Peter Mullan and Nastassja Kinski.

Michael Winterbottom is a director well known for working across a multiplicity of genres. His second attempt at a Thomas Hardy adaptation, following the 1996 movie Jude based on the novel Jude the Obscure, was a British western, yes that’s what I said, that rarest of animals a British western! Of course there have been previous films that matched this genre but to be fair not that many even if you count Carry on Cowboy (1965). The only other one that’s comes immediately to mind is the truly bizarre The Singer Not The Song (1961) which I saw in the confines of the vast Angel Odeon in Islington on its release (well it does star Dirk Bogarde!). The Claim (2000) can probably be described as an epic; it was shot at the Fortress Mountain ski resort in Kananaskis County, Alberta, Canada, which is located in the foothills of the Canadian Rockies were the average temperature is  -13.2c but can dip as low as -50c. In fact the cold climate made the making of the film an ordeal and even the director was said to have suffered from frostbite.
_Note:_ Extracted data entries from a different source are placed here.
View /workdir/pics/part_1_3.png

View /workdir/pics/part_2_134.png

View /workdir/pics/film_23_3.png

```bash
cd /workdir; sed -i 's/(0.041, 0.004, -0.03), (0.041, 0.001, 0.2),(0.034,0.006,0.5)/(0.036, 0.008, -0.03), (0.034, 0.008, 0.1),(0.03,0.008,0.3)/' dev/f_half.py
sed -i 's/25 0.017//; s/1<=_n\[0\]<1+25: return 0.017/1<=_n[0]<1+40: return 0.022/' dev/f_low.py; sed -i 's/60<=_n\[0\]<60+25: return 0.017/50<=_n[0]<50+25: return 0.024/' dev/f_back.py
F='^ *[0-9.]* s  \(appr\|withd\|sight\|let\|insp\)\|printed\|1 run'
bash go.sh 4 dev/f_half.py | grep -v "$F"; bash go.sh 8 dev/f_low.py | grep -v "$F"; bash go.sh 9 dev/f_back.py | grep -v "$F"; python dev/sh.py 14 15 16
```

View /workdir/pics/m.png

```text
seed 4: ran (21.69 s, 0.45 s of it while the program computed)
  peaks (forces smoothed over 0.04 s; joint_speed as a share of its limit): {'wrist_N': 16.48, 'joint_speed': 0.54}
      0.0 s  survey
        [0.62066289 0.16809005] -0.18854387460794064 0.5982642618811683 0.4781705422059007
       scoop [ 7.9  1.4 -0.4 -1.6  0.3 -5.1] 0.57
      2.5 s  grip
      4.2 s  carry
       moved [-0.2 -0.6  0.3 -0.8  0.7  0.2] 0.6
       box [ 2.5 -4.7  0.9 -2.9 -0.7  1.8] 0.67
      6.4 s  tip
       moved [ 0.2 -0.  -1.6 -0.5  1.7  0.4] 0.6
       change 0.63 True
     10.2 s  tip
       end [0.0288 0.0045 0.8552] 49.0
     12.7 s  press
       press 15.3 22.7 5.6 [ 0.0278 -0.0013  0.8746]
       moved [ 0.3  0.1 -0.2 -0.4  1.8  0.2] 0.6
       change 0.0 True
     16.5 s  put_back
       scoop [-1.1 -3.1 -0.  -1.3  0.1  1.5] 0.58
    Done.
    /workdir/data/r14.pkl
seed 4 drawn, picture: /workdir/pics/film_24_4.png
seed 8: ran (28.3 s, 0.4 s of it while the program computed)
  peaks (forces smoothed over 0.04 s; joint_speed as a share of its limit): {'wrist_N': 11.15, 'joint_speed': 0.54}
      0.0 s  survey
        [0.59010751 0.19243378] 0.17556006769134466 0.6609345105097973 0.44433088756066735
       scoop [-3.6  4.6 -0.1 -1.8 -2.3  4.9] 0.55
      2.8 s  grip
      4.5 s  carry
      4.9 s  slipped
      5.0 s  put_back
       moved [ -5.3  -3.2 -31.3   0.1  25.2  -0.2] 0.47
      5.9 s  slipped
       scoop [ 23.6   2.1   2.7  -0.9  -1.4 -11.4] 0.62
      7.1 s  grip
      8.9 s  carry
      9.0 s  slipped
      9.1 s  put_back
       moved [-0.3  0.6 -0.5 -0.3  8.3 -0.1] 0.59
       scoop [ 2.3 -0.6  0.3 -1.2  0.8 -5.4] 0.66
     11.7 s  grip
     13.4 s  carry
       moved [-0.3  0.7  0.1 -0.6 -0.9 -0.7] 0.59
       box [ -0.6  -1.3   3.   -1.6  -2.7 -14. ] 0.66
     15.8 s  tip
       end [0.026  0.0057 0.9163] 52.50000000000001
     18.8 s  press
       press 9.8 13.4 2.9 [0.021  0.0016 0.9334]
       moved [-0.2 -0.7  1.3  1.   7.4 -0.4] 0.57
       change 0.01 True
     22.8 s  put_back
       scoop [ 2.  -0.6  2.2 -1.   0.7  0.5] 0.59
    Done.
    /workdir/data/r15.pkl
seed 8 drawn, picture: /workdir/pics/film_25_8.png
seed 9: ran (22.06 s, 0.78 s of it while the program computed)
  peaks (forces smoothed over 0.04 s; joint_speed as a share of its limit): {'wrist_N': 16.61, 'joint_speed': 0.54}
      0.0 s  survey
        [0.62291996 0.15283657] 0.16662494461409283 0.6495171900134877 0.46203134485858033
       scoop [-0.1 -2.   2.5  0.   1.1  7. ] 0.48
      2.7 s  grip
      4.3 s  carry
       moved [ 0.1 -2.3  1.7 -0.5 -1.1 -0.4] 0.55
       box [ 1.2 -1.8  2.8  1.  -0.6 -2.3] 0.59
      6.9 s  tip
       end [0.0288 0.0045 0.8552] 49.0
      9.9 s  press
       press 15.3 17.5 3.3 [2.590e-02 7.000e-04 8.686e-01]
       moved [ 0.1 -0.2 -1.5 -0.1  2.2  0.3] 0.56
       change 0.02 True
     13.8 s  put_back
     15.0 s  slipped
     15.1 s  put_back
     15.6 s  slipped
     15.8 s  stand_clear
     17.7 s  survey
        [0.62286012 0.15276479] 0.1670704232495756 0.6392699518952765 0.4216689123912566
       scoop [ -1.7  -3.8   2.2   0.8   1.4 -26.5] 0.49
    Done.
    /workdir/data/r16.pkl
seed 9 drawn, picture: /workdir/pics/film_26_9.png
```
Its 1867 and we are in prospecting town of Kingdom Come where it always appears to be deep in the depths of winter. This desolate place is owned and run by an Irish immigrant Daniel Dillion (our very own Peter Mullan) who amassed a fortune during the Gold Rush of 1849. Dillion desperately wants the railroad to come through his town and to that end invites the Central Pacific Railroad surveyor Dalglish (Wes Bentley) to conduct a survey of the surrounding area. Also arriving in town are two mysterious women (Nastassja Kinski and Sarah Polley) whose appearance is obviously coursing Dillion some torment, we are taken back some twenty years to discover the reason.

Kingdom Come.

The film boasts some breath taking scenery photographed by Alwin Kuchler, known for his work on, amongst others, the two Lynne Ramsay films Ratcatcher (1998) and Morvern Callar (2002) and the recent Joe Wright thriller Hanna (2010). The screenplay was down to regular Winterbottom collaborator Frank Cottrell Boyce and Michael Nyman best known for his multi-platinum soundtrack album for Jane Campion’s 1993 award winning movie The Piano composed the original score but unfortunately the film was not a financial success. More of an interesting curiosity than a great movie, very visual with Mullan giving his normal convincing performance which is not necessarily the case with some of the other members of the cast.